1. Method for lowering the noise/signal ratio of a range finder, the focal length of a receiving lens unit being longer than the focal length of a transmission lens unit, whereby the image of the laser transmitter formed on the photosensor is magnified and the area of the signal receiving section of the photosensor is larger than the focus of the receiving lens unit and smaller than or equal to the focus of the transmission lens unit to thereby lower the noise/signal ratio.

2. Method as claimed in claim 1, wherein the receiving lens unit includes a convex lens and a concave lens.

3. Method as claimed in claim 2, wherein the convex lens is a non-spherical convex lens.

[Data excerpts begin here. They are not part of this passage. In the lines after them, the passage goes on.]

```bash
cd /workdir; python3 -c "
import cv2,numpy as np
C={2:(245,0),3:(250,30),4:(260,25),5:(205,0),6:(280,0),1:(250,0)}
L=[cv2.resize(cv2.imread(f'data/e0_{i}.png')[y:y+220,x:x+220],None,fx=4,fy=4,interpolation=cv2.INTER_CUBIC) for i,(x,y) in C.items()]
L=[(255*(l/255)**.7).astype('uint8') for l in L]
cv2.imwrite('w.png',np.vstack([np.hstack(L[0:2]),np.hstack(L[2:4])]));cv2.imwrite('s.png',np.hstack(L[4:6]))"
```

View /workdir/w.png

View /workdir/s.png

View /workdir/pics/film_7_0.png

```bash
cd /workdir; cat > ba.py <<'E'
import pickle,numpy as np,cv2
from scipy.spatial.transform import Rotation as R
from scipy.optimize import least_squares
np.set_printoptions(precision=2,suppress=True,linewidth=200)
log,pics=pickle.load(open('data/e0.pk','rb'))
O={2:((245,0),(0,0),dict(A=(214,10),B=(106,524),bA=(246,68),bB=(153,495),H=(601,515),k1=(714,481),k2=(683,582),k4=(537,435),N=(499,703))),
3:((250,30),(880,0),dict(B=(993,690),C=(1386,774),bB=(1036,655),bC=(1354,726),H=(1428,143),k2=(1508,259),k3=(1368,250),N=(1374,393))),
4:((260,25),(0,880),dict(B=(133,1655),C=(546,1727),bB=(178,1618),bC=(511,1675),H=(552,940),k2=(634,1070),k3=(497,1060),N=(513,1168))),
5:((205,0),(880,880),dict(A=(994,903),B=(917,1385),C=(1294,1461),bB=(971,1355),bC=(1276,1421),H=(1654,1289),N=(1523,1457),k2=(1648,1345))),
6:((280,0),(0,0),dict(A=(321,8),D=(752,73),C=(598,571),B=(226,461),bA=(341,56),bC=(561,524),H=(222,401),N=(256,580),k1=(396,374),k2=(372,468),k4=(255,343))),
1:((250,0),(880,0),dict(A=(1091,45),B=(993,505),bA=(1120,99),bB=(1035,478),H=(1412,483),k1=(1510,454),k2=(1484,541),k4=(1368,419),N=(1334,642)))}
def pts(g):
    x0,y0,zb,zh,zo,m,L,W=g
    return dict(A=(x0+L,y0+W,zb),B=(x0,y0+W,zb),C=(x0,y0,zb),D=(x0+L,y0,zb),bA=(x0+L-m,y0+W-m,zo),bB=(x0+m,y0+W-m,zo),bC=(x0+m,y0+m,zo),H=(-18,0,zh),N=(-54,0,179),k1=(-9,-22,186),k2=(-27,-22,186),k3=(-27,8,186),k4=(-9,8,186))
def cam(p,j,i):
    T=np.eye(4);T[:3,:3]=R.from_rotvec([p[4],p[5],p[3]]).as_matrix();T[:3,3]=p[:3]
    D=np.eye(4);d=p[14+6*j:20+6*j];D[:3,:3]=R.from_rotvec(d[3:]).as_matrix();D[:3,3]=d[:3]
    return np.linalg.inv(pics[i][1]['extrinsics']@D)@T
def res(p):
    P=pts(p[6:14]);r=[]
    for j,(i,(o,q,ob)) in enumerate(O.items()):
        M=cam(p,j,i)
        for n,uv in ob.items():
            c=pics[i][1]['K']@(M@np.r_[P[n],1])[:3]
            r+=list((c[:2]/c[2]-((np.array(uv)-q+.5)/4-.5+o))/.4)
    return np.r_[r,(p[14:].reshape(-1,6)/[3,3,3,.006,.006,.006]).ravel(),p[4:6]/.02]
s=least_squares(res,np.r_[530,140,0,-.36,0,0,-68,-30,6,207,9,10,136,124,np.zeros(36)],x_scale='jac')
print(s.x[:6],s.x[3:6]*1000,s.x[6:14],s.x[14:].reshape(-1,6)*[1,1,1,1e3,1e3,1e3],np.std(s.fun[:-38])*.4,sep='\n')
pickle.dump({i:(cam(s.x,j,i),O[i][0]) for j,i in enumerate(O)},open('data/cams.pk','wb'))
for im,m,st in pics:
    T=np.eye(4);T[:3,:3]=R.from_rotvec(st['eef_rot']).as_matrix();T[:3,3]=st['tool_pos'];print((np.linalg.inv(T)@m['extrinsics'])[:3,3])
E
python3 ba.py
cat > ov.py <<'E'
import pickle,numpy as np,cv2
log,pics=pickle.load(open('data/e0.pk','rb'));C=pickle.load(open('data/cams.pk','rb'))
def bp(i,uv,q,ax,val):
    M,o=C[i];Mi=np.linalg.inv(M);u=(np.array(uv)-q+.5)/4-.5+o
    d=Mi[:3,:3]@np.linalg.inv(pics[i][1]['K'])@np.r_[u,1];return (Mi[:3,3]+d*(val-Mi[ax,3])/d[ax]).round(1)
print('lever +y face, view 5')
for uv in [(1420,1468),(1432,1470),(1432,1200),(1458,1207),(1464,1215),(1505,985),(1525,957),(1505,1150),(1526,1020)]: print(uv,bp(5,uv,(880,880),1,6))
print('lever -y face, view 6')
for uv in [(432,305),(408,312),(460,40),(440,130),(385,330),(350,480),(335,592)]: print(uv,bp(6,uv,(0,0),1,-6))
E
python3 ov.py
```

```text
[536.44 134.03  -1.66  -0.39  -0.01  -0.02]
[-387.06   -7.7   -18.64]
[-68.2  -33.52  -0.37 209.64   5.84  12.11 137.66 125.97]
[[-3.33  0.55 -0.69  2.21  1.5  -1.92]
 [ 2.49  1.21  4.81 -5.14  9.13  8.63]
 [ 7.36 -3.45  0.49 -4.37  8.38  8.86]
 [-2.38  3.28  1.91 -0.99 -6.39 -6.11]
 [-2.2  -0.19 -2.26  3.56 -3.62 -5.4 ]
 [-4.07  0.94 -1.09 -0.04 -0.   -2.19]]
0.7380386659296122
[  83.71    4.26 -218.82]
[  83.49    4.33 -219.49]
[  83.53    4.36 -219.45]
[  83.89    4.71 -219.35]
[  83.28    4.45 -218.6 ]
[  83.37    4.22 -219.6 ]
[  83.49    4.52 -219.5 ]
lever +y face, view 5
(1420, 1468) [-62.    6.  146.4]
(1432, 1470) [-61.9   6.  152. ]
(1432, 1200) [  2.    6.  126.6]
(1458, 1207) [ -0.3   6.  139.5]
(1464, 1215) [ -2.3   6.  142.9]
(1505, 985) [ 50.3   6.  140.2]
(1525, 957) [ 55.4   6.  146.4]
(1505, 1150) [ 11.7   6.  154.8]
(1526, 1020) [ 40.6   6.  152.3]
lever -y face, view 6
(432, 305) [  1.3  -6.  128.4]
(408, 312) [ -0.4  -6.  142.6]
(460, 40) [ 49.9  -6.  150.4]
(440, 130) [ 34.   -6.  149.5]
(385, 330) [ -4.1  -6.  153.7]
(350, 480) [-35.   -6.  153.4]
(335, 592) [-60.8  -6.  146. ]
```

4. Laser range finder capable of lowering the noise/signal ratio of received laser radiation, comprising: a telescope; a laser transmitter; a transmission system for transmitting a beam of radiation produced by said transmitter toward a target; a receiving system for receiving laser radiation reflected from the target; a laser sensor for sensing laser radiation received by said receiving system, and a range calculating system coupled to said laser transmitter and said laser sensor for calculating the distance between the target and the laser range finder, wherein the receiving area of the laser sensor is larger than the laser transmitter, and the focal length of the receiving system is longer than that of the transmission system, so that the image of the laser transmitter formed on the laser receiver is larger than the laser transmitter and the area of the signal receiving section of the laser sensor is larger than the focus of the receiving lens unit and smaller than or equal to the focus of the transmission lens unit.

5. A laser range finder comprising:

a transmission system for transmitting a beam of laser radiation along a transmission axis toward a target;

a receiving system for receiving laser radiation reflected from the target along a receiving axis;

a telescope unit having a viewing optical axis;

a prism; and

a range calculating system coupled to said transmission and receiving systems for calculating the distance between the target and the laser range finder wherein:

said receiving axis is laterally offset from said transmission axis and said viewing optical axis has at least a portion that is coincident with one of said transmission and receiving axes.

6. The laser range finder of claim 5 wherein:

said receiving system comprises a laser sensor and a receiving lens unit for directing laser radiation received by said receiving system onto said laser sensor, said receiving lens unit having a first focal length;

said transmission system comprises a laser transmitter and a transmission lens unit for forming the beam of radiation from laser radiation produced by said transmitter, said transmission lens unit having a second focal length; and

the first focal length is longer than the second focal length,

whereby the image of the laser transmitter formed on the photosensor is magnified and the area of the signal receiving section of the photosensor is larger than the focus of the receiving lens unit and smaller than or equal to the focus of the transmission lens unit to thereby lower the noise/signal ratio.

7. The range finder of claim 6 wherein said receiving lens unit has a physical length that is shorter than the first focal length.

8. The range finder of claim 6 wherein said transmission lens unit has a physical length that is longer than the second focal length.